Event Date:1 September 2021 10:00 am — 1 September 2021 1:30pm

This event is part of the Creative Collections Grant scheme. Find out more here.

Between September 2021 and March 2022 SEMD will be supporting museums in the South East to think more about the different kinds of activity that fall under the theme of collections development.

Good collections Development should ensure that collections remain an outstanding resource for challenging the way we all think and feel about our history, our society, our environment, our wellbeing, and our communities.

We will launch the grant with a half day online inspiration event to showcase projects which have been carrying out exemplar work in this field. SEMD will then facilitate 3x Zoom Open Forum’s to promote dynamic thinking around collections development. We will use independent practitioners and a variety of online tools to encourage these sessions to be interactive, exploratory spaces.


The work of the NPHT is focused on recent history from the 1940s to the present day. As a new organisation (2015), this has enabled us to put co-curation at the heart of our working practice alongside disability access implicit within heritage focused on the Paralympics. Our presentation will focus on two areas of work ‘Digital explorations’ working with disabled people to create a 3D gallery of our collection and ‘Stories from ….’ Co-curated regional exhibitions.

Vicky is the CEO of the NPHT. She has over 30 years’ experience in the museums and arts sectors, having worked for several national, local, and local authority museums, alongside freelance work. Two particular areas of interest and experience throughout her career have been digital engagement and disability access.


The Powell-Cotton Museum is currently undergoing a ‘re-imagining’. Based around our vision ‘people matter’, we are working on several interconnected projects across the site that look at flipping the narrative – turning the Powell-Cotton Museum, Quex House and Gardens, from a place of privilege to a site that truly has our community needs at heart. Within the collections strand of this work, we are undertaking a number of re-interpretation projects. At their heart, each project is focused on how we make space for previously silenced voices, and narratives, both within our historic collections and among our audiences globally and locally today. This presentation will look briefly at two of these projects. ‘Colonial Critters’ is a 3-year project to reinterpret the Museum’s 3 large rooms of natural history dioramas. Long considered specimens of scientific study, we are reappraising them in light of their colonial context.

The Powell-Cotton is also a partner organisation in the Oxford University run project ‘Devolving Restitution: African Collections in UK Museums Beyond London’. As part of that project, the Museum has been given £2500 of funding to work with a community partner in some way, on an area of the collection that links to the themes of the project. The Powell-Cotton chose to work with the charity Arts Emergency, to support one of their young people in a paid internship that would focus on museum research and interpretation.

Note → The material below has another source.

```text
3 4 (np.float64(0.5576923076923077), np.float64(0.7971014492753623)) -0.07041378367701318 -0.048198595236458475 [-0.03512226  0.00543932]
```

Dr. Inbal Livne is the Head of Collections and Engagement at the Powell-Cotton Museum. She is a material culture anthropologist by training with specialisms in African and Central Asian material culture. She is a passionate advocate for the democratization of museum practice and the inclusion of perspectives and ideas from outside the sector within our everyday work. Much of her current work is focused on how we decolonise the colonial museum, and how we embed actively anti-racist practice in that process.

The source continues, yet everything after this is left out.